JALAN GRAFIS - Antara romantika pelukis Salim dan Seni Grafis Indonesia
Sedikit beromantik tak apalah.
Bila seorang JJ. Kusni dalam sebuah artikelnya menjuluki “keterikatan dan ketidakterpisahan” almarhum pelukis Salim dengan alam/suasana/kehidupan kota Paris, Perancis (sebagai “pilihan” tempat tinggal dan tempat berkarya yang dijalaninya lebih dari ¾ usianya sampai akhir hayatnya) sebagai “JALAN SALIM=JALAN PARIS”, maka tidak berlebihan rasanya kita beri julukan “JALAN GRAFIS” buat penekun-penekun seni cetak grafis yang menyempatkan atau mungkin memprioritaskan waktunya buat berkarya grafis disela-sela godaan dan daya tarik medium senirupa lainnya sebagai pilihan berekspresi.
Berbicara tentang pelukis Salim dan Seni Grafis Indonesia adalah sama-sama menengok kisah-kisah romantik nan heroik. Kisah romantik nan heroik Salim diantaranya adalah bagaimana ngototnya ia dengan kebulatan hatinya untuk tetap tinggal, bertahan hidup dan berkarya di Paris meskipun negeri kelahirannya Indonesia memanggil-manggil pulang.

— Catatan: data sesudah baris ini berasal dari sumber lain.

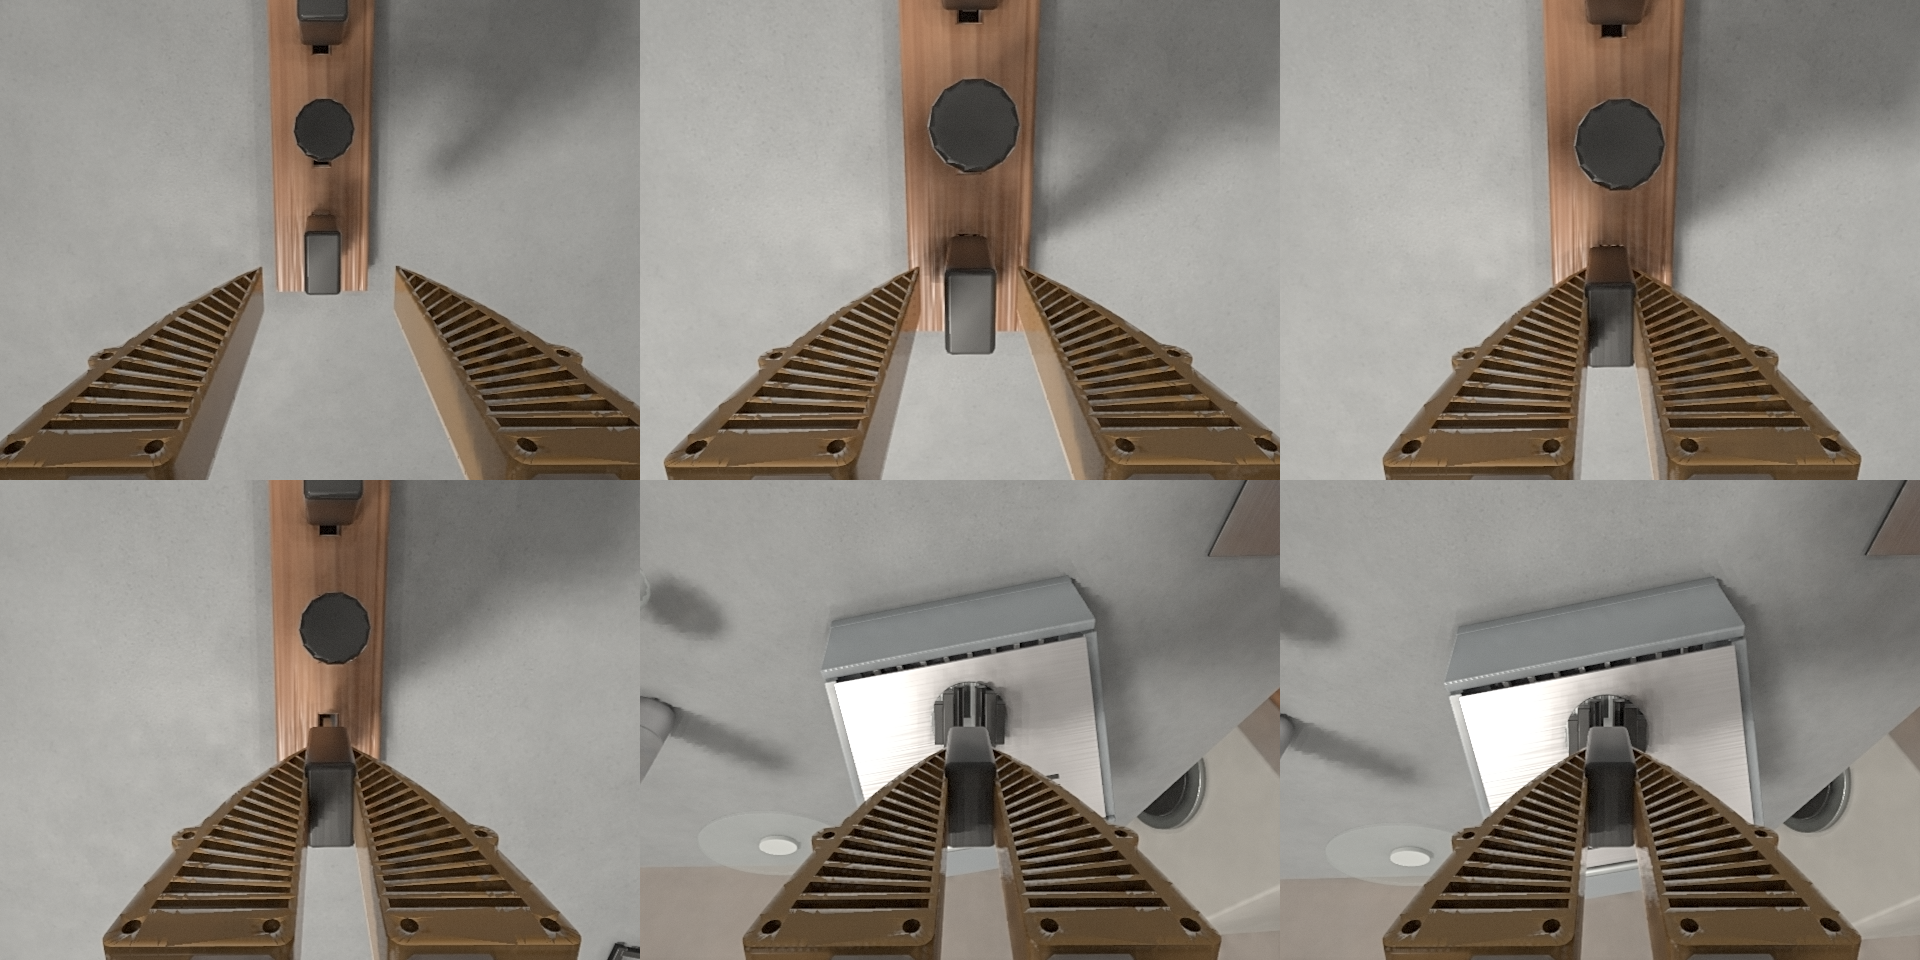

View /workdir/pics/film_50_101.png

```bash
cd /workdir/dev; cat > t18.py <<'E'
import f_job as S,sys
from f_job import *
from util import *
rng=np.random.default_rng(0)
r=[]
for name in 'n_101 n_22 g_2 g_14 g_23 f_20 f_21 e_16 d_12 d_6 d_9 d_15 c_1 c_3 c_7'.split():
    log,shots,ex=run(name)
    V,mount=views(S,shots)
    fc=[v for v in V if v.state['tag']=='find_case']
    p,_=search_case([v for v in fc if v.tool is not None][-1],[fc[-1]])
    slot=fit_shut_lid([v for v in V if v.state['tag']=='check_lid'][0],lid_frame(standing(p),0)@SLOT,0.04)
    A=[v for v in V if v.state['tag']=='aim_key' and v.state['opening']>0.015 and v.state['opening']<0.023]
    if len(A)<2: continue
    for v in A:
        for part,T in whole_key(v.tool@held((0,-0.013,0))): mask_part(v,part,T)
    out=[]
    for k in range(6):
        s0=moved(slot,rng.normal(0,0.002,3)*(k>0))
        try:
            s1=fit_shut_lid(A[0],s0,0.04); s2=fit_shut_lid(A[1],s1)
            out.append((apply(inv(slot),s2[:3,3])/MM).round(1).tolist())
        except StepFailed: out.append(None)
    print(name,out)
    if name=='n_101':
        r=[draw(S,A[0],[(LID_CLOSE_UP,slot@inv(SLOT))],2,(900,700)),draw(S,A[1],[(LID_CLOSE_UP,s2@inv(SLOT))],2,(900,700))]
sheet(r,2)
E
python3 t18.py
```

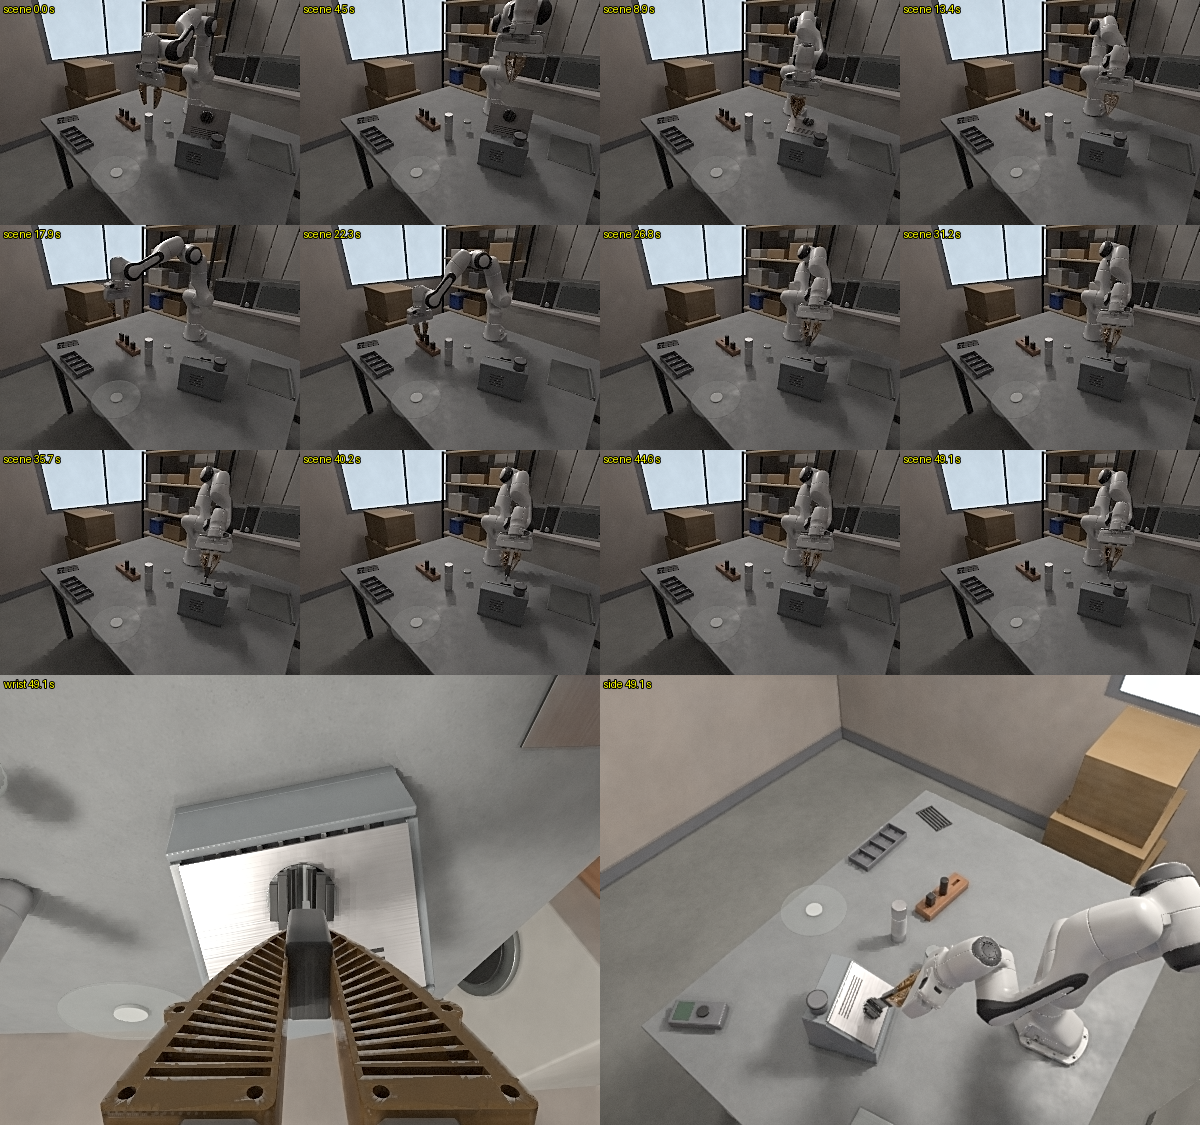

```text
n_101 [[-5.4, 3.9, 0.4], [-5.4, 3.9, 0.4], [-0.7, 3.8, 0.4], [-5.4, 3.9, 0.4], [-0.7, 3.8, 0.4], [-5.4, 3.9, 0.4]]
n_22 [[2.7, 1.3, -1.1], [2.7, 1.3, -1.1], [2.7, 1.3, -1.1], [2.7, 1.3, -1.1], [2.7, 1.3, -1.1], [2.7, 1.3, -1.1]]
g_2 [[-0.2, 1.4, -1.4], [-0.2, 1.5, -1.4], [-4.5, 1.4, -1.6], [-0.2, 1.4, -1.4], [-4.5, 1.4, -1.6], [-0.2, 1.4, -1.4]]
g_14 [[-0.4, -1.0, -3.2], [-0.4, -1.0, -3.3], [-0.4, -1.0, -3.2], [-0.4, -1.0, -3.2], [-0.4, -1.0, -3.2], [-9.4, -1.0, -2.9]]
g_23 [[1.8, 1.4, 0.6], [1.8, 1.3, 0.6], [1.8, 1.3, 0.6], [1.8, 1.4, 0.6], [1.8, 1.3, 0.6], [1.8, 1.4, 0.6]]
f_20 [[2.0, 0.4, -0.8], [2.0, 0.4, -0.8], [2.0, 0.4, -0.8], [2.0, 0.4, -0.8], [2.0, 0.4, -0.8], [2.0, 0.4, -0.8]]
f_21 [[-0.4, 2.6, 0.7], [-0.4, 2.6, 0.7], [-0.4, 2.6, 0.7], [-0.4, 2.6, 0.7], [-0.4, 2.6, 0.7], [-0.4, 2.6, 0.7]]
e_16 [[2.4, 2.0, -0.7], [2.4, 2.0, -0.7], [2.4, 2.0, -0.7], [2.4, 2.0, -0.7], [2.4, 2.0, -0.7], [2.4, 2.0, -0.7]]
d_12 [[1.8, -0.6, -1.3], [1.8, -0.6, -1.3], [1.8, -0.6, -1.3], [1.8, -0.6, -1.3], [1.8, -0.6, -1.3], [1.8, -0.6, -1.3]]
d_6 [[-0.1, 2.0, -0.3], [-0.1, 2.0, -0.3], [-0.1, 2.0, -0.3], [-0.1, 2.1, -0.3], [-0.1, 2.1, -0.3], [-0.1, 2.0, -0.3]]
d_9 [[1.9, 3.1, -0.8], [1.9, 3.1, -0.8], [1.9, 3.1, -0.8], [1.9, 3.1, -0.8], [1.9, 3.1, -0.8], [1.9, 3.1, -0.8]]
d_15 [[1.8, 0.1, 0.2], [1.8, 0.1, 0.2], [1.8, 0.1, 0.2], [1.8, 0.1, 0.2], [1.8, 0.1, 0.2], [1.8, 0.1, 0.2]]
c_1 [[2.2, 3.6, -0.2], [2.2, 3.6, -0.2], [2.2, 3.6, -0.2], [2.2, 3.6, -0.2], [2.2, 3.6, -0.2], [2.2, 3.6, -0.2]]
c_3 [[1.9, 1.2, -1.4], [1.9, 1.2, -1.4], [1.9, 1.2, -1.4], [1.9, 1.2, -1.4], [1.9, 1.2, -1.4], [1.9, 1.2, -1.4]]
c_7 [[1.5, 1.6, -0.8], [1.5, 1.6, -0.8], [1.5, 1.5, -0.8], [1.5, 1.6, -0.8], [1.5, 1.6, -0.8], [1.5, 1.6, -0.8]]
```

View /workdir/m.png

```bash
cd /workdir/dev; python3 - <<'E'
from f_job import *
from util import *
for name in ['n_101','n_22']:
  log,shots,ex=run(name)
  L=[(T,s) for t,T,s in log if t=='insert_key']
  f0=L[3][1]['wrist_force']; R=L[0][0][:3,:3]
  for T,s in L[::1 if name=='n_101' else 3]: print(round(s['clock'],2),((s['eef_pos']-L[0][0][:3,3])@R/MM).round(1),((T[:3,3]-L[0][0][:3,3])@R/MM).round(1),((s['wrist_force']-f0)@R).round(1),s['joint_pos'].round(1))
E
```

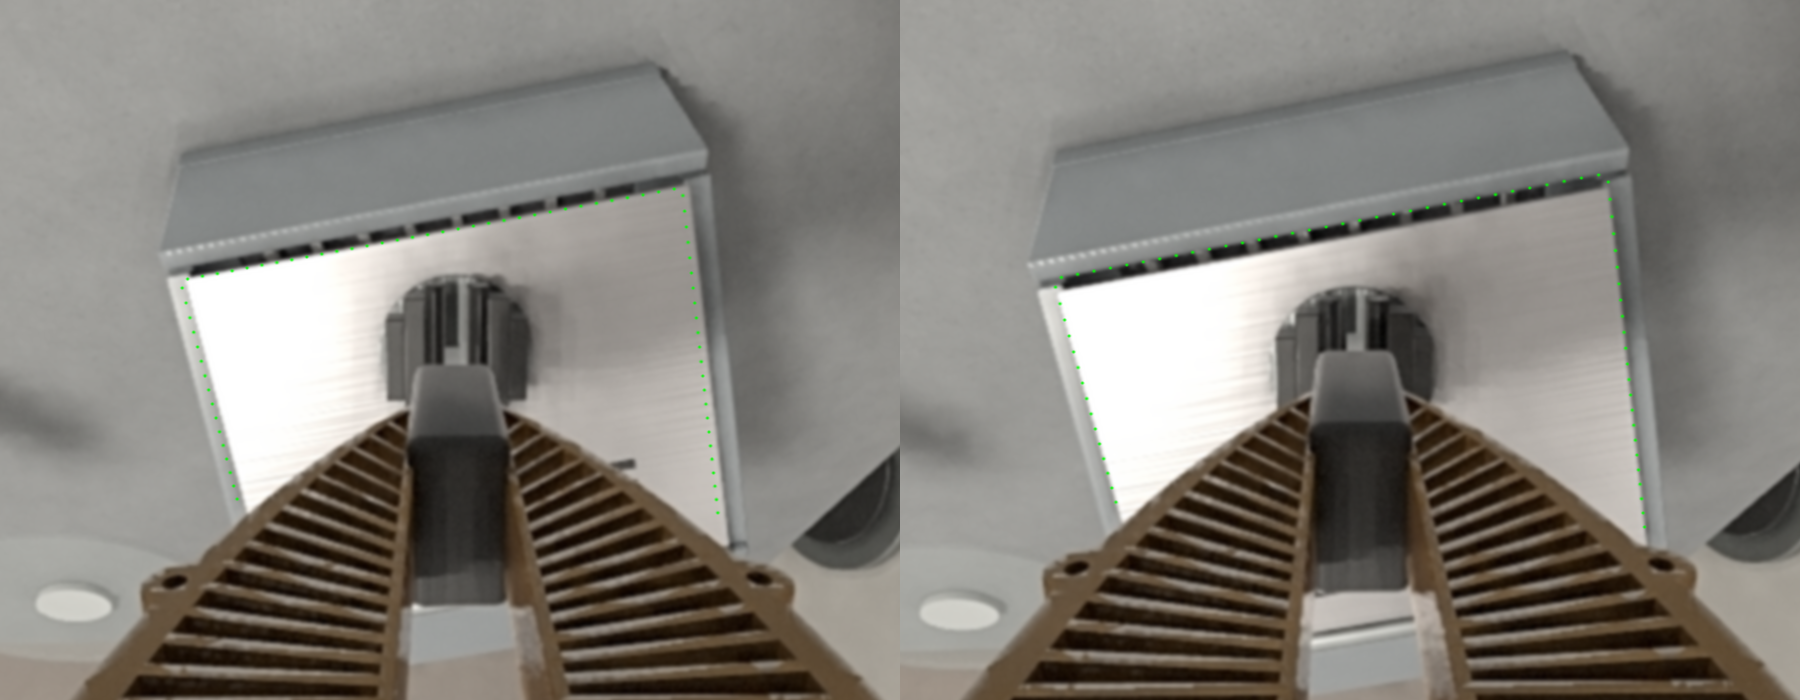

Tidak jua Presiden Soekarno pada waktu itu dapat meluluhkan kekerasan hati Salim sebagaimana tergambar lewat sebuah kesempatan perbincangan singkat keduanya di trotoir jalan Paris, masih dalam artikel JJ. Kusni tersebut: “Lim, kau pulanglah! Mengapa mati disini?” Begitu ujar Presiden Soekarno pada waktu itu. Apa jawaban Salim? Dengan mantap ia mengatakan: ”Saya disini tidak untuk mati. Tapi untuk hidup!”
(JJ. Kusni, “Surat Kembang Kemuning-Pameran Lukisan Salim di Kota Praja Paris”, www.osdir/mail archive/2005).
Sedangkan kisah romantik dalam Seni Grafis Indonesia yang selalu dikutip setiap membahas sejarah munculnya seni ini di Indonesia salah satunya adalah bagaimana heroiknya seni cetak grafis menjadi bagian dari perjuangan kemerdekaan Indonesia pada tahun 1946 - dimana Burhanudin Marasutan dan Mochtar Apin mulai memproduksi cetak cukil kayu dan lino untuk keperluan diplomasi kebudayaan pemerintahan Soekarno pada waktu itu (lihat katalo-katalog pameran Seni Grafis antara lain: “50 Tahun Seni Grafis Indonesia”, Bentara Budaya Jakarta 2000 dan “Grafis Hari Ini”, Bentara Budaya Jakarta 2008).
Pencapaian
Buat ukuran bangsa kita yang mengenal seni grafis tahun 1946, terhitung sejak terjadinya gerakan Burhanudin MS dan Mochtar Apin tersebut, maka paling tidak artinya kita -publik seni rupa di Indonesia- telah dijejali info, pengetahuan kasat mata dan pengalaman akan bentuk dan wujud salah satu teknik seni grafis tidak kurang selama 63 tahun. Suatu rentang waktu yang mencukupi sebenarnya buat meniti dan mengembangkan jenis medium seni rupa satu ini memasuki ranah apresiasi publik yang diatas rata-rata. Artinya mencapai tingkatan apresiasi menggembirakan. Lalu apa yang telah dicapai?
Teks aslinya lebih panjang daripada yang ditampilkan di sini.